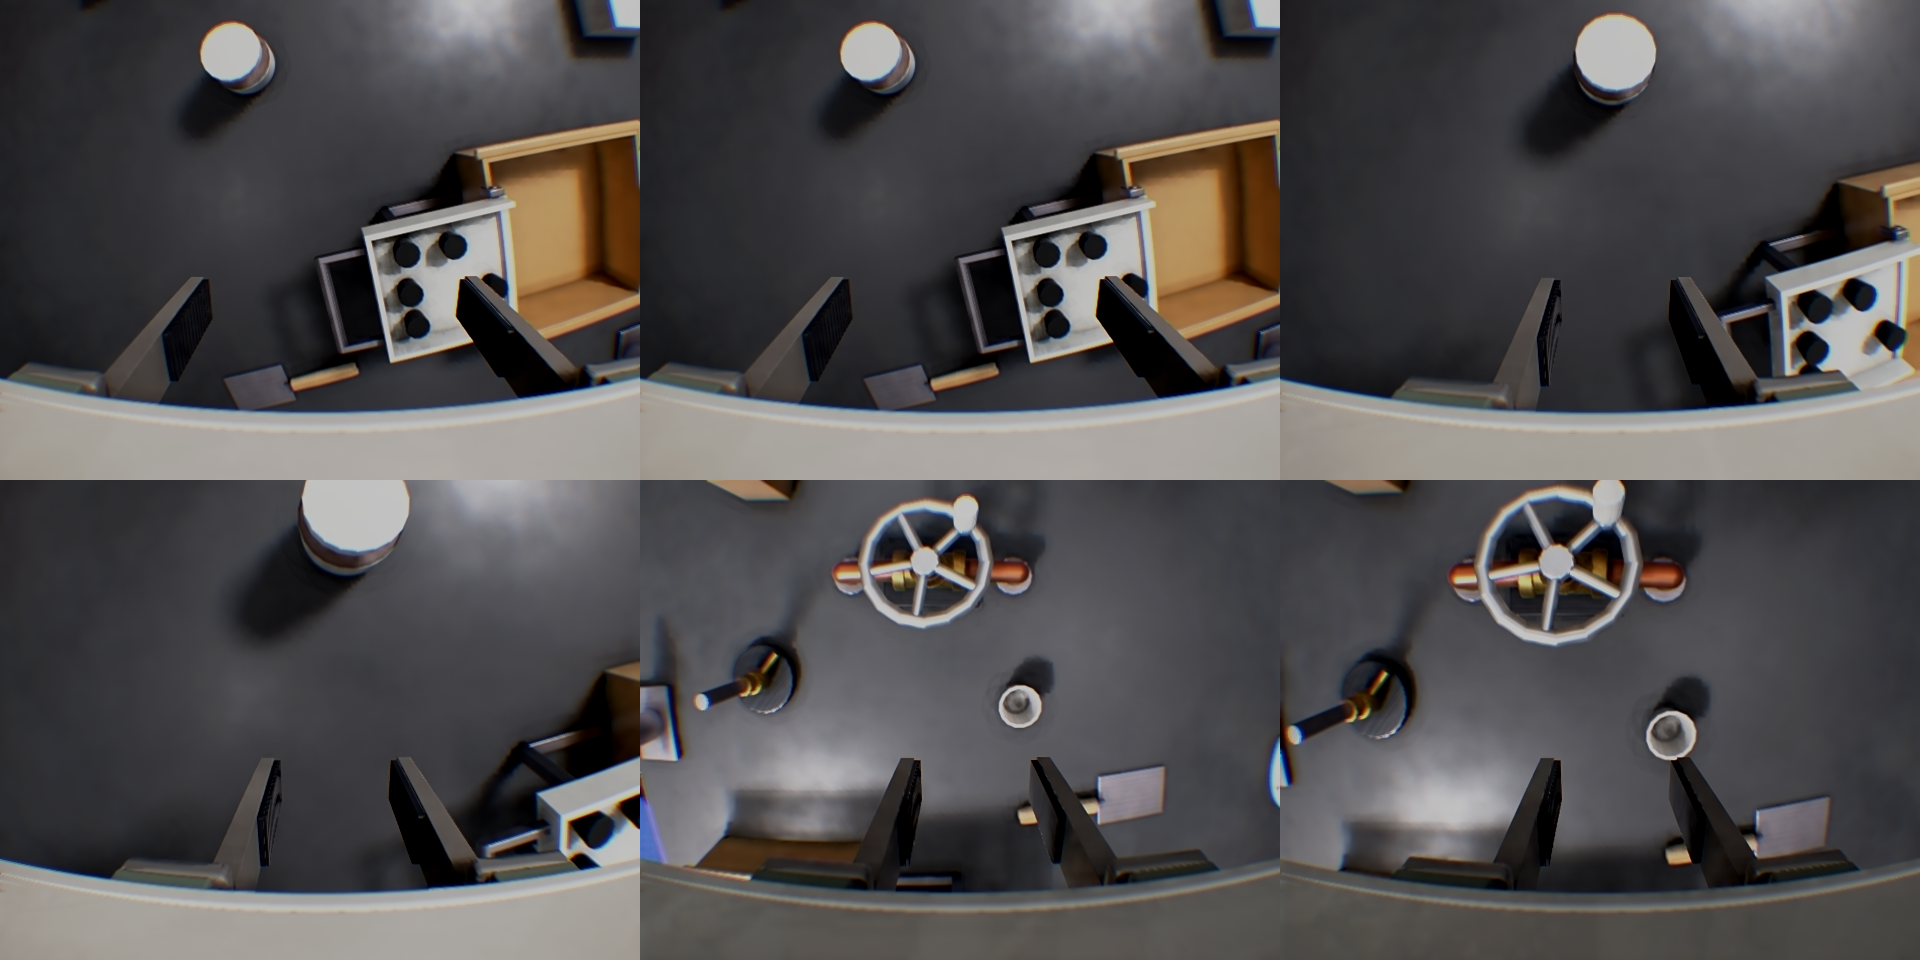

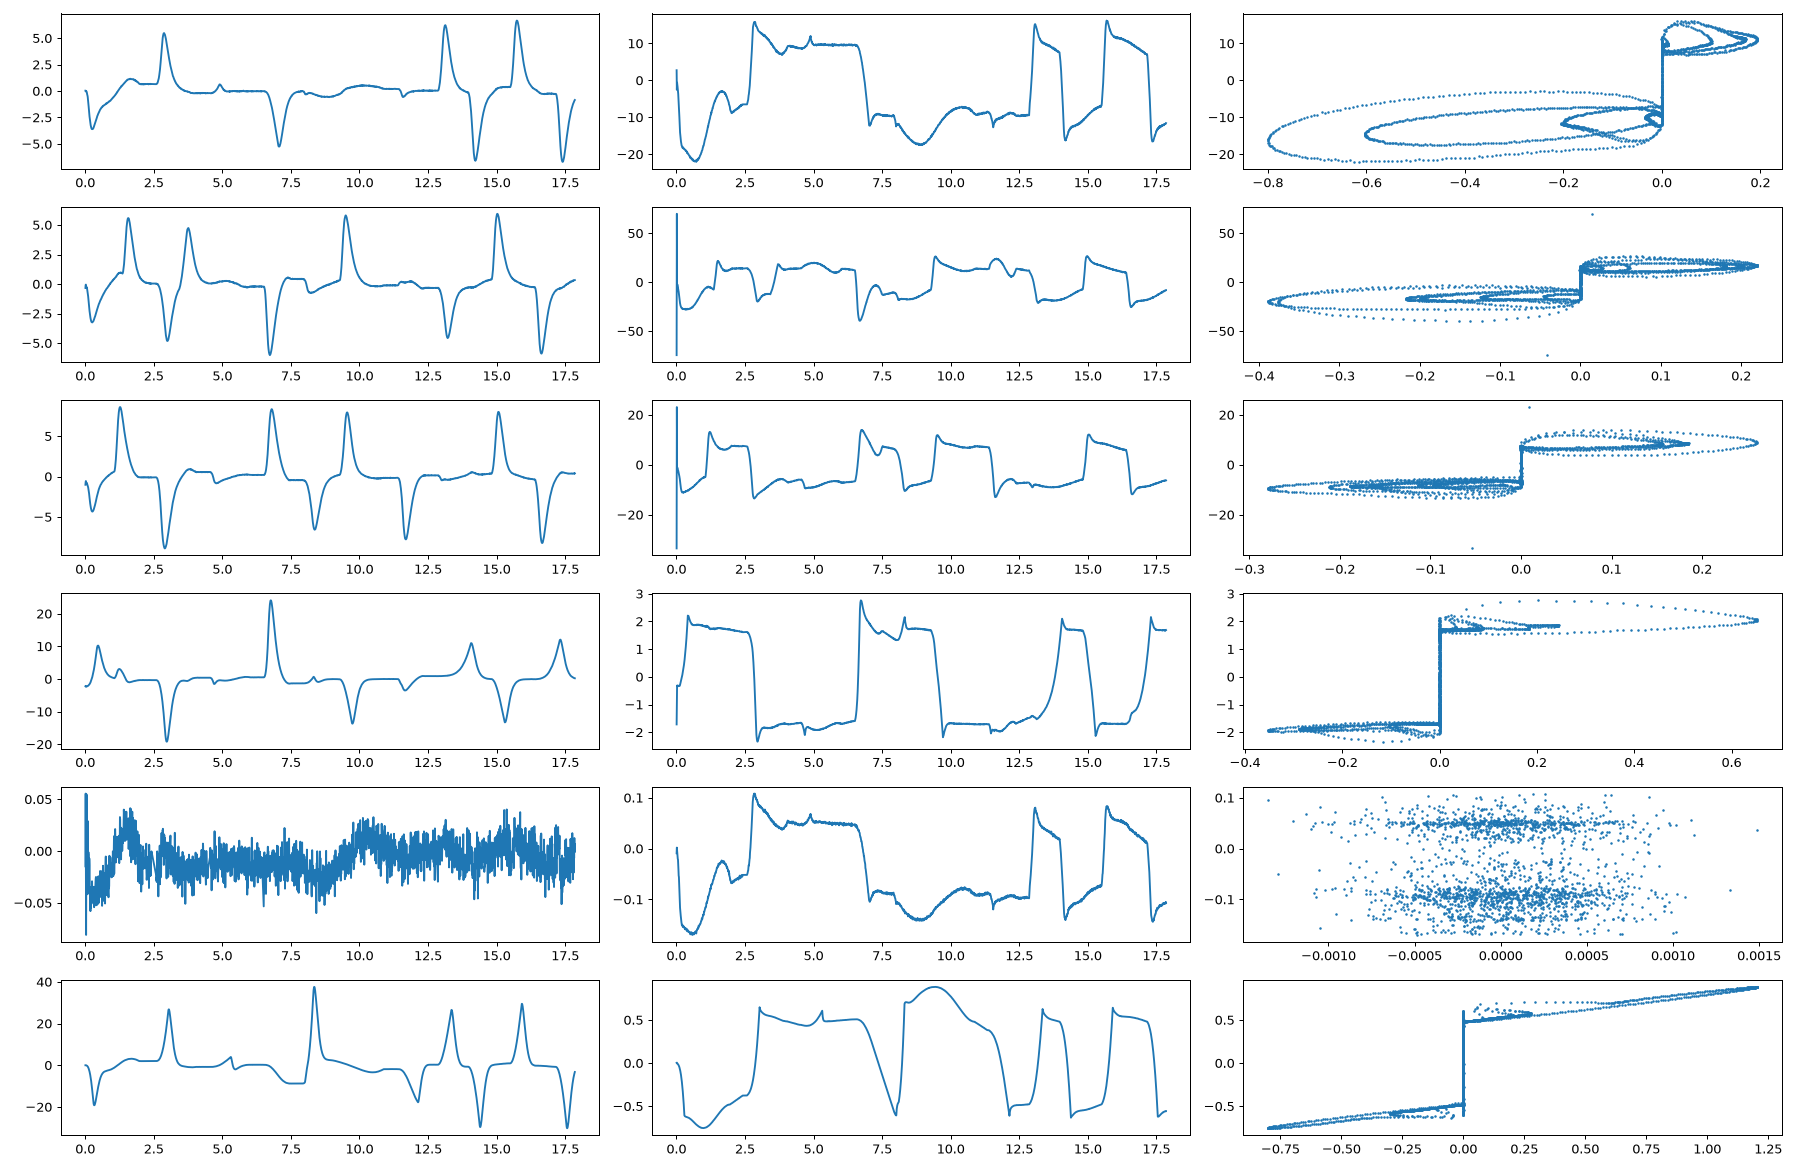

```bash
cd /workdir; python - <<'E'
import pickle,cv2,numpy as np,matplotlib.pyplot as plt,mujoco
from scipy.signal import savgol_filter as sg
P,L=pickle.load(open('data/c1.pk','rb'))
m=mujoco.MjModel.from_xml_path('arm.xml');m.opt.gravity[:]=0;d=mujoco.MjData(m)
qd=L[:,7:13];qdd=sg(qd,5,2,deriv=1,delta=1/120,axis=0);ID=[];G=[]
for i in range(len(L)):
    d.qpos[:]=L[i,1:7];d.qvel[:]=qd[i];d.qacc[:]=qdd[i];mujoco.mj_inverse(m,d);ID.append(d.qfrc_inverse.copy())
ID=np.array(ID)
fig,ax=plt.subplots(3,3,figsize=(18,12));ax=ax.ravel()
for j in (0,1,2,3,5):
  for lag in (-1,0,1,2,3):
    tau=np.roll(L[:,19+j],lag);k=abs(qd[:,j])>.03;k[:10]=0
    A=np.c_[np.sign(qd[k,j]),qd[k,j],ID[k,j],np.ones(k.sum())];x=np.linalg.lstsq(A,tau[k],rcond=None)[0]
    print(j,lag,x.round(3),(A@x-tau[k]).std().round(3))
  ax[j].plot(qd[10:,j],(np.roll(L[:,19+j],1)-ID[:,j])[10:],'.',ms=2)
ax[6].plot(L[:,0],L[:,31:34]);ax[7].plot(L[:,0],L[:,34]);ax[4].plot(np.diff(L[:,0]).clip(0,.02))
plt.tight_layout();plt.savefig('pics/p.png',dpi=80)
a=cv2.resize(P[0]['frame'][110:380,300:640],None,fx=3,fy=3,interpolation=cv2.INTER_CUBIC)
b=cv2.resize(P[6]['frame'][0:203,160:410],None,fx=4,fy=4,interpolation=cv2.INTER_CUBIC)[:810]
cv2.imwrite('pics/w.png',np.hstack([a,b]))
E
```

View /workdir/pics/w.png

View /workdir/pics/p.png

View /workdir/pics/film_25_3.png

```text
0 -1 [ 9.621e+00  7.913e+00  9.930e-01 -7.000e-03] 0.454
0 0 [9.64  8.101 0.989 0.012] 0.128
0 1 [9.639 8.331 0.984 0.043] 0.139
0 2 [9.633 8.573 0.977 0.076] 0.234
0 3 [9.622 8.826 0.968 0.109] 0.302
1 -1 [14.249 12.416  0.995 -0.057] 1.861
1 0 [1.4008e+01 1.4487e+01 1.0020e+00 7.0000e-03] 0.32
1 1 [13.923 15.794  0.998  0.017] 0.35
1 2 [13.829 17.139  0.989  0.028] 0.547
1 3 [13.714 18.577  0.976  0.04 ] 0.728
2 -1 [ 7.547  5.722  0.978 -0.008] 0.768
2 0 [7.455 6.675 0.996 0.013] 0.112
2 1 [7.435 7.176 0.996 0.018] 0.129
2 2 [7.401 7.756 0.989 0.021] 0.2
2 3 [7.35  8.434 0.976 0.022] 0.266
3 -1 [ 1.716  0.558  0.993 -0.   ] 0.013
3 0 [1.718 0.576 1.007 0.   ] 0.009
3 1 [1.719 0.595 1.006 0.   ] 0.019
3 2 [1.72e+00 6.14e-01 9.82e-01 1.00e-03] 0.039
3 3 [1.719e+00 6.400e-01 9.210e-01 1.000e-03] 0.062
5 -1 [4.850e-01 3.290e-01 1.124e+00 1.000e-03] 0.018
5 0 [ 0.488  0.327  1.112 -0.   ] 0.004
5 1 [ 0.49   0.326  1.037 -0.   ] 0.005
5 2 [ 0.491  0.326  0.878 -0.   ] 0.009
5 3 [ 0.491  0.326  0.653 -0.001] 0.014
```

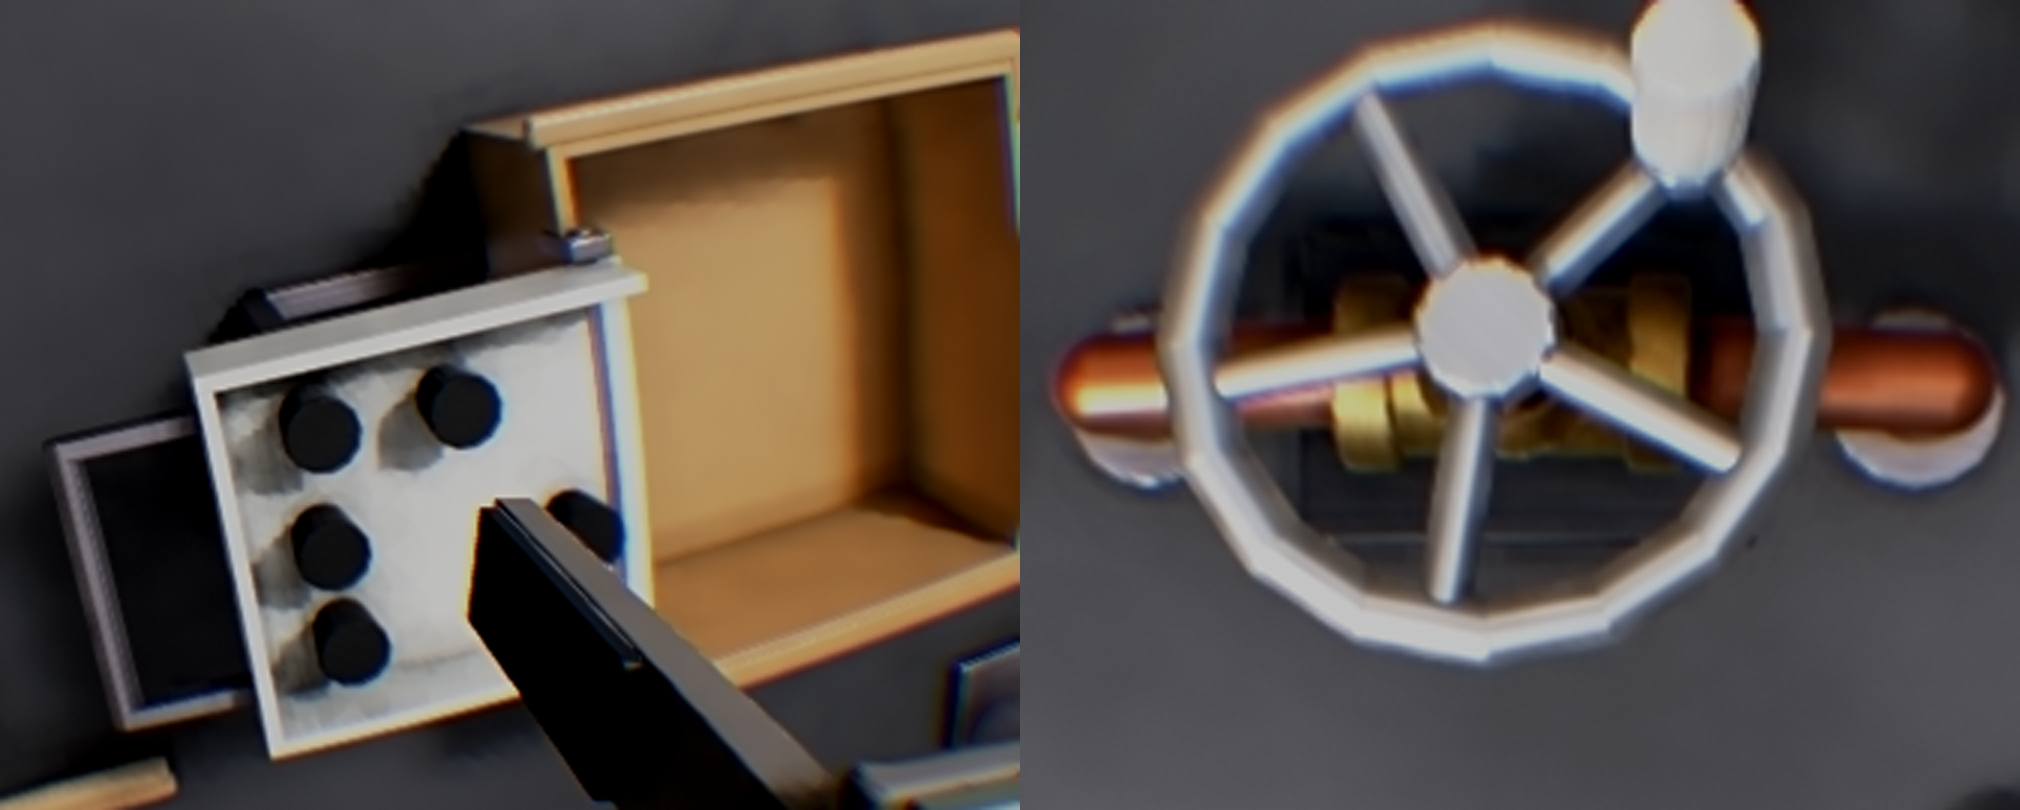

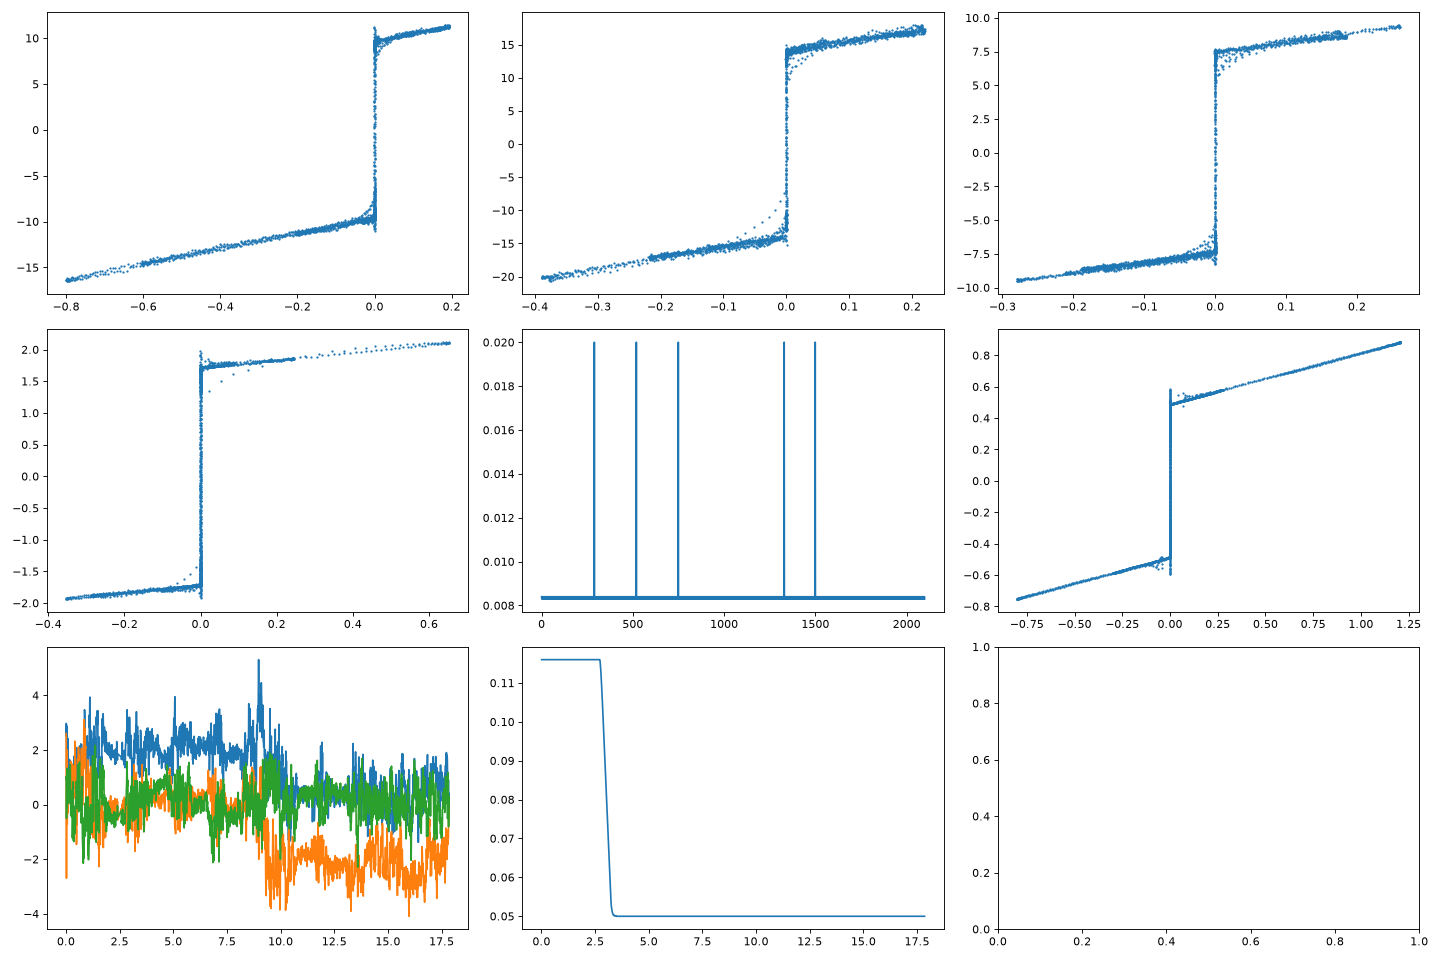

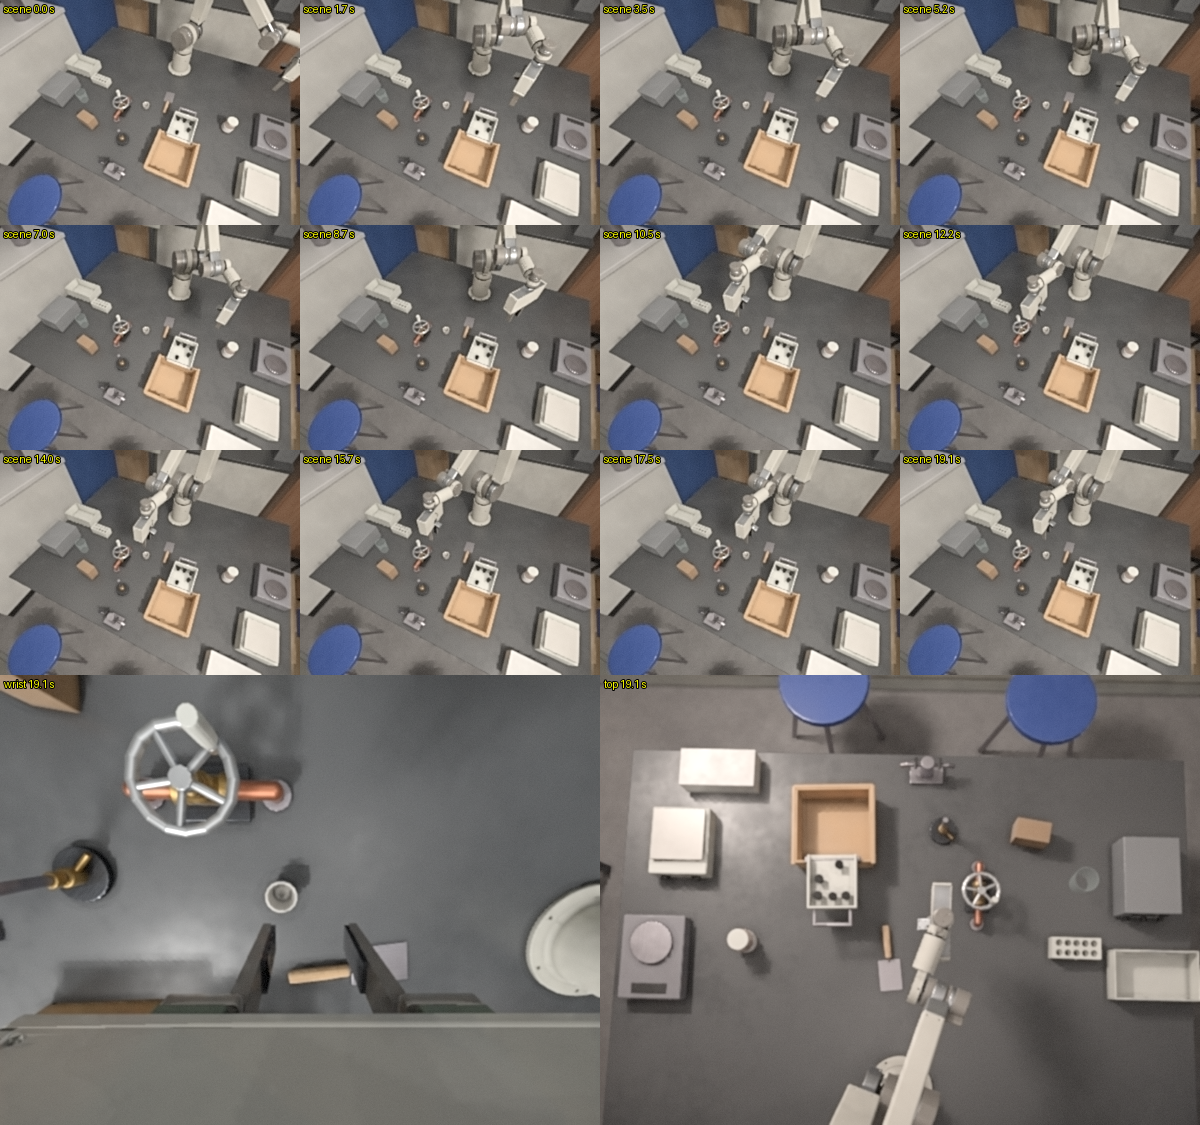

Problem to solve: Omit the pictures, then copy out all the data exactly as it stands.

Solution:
```bash
cd /workdir; python - <<'E'
import pickle,cv2,numpy as np,matplotlib.pyplot as plt,mujoco
from scipy.signal import savgol_filter as sg
P,L=pickle.load(open('data/c1.pk','rb'))
m=mujoco.MjModel.from_xml_path('arm.xml');m.opt.gravity[:]=0;d=mujoco.MjData(m)
qd=L[:,7:13];qdd=sg(qd,5,2,deriv=1,delta=1/120,axis=0);ID=[];G=[]
for i in range(len(L)):
    d.qpos[:]=L[i,1:7];d.qvel[:]=qd[i];d.qacc[:]=qdd[i];mujoco.mj_inverse(m,d);ID.append(d.qfrc_inverse.copy())
ID=np.array(ID)
fig,ax=plt.subplots(3,3,figsize=(18,12));ax=ax.ravel()
for j in (0,1,2,3,5):
  for lag in (-1,0,1,2,3):
    tau=np.roll(L[:,19+j],lag);k=abs(qd[:,j])>.03;k[:10]=0
    A=np.c_[np.sign(qd[k,j]),qd[k,j],ID[k,j],np.ones(k.sum())];x=np.linalg.lstsq(A,tau[k],rcond=None)[0]
    print(j,lag,x.round(3),(A@x-tau[k]).std().round(3))
  ax[j].plot(qd[10:,j],(np.roll(L[:,19+j],1)-ID[:,j])[10:],'.',ms=2)
ax[6].plot(L[:,0],L[:,31:34]);ax[7].plot(L[:,0],L[:,34]);ax[4].plot(np.diff(L[:,0]).clip(0,.02))
plt.tight_layout();plt.savefig('pics/p.png',dpi=80)
a=cv2.resize(P[0]['frame'][110:380,300:640],None,fx=3,fy=3,interpolation=cv2.INTER_CUBIC)
b=cv2.resize(P[6]['frame'][0:203,160:410],None,fx=4,fy=4,interpolation=cv2.INTER_CUBIC)[:810]
cv2.imwrite('pics/w.png',np.hstack([a,b]))
E
```

View /workdir/pics/w.png

View /workdir/pics/p.png

View /workdir/pics/film_25_3.png

```text
0 -1 [ 9.621e+00  7.913e+00  9.930e-01 -7.000e-03] 0.454
0 0 [9.64  8.101 0.989 0.012] 0.128
0 1 [9.639 8.331 0.984 0.043] 0.139
0 2 [9.633 8.573 0.977 0.076] 0.234
0 3 [9.622 8.826 0.968 0.109] 0.302
1 -1 [14.249 12.416  0.995 -0.057] 1.861
1 0 [1.4008e+01 1.4487e+01 1.0020e+00 7.0000e-03] 0.32
1 1 [13.923 15.794  0.998  0.017] 0.35
1 2 [13.829 17.139  0.989  0.028] 0.547
1 3 [13.714 18.577  0.976  0.04 ] 0.728
2 -1 [ 7.547  5.722  0.978 -0.008] 0.768
2 0 [7.455 6.675 0.996 0.013] 0.112
2 1 [7.435 7.176 0.996 0.018] 0.129
2 2 [7.401 7.756 0.989 0.021] 0.2
2 3 [7.35  8.434 0.976 0.022] 0.266
3 -1 [ 1.716  0.558  0.993 -0.   ] 0.013
3 0 [1.718 0.576 1.007 0.   ] 0.009
3 1 [1.719 0.595 1.006 0.   ] 0.019
3 2 [1.72e+00 6.14e-01 9.82e-01 1.00e-03] 0.039
3 3 [1.719e+00 6.400e-01 9.210e-01 1.000e-03] 0.062
5 -1 [4.850e-01 3.290e-01 1.124e+00 1.000e-03] 0.018
5 0 [ 0.488  0.327  1.112 -0.   ] 0.004
5 1 [ 0.49   0.326  1.037 -0.   ] 0.005
5 2 [ 0.491  0.326  0.878 -0.   ] 0.009
5 3 [ 0.491  0.326  0.653 -0.001] 0.014
```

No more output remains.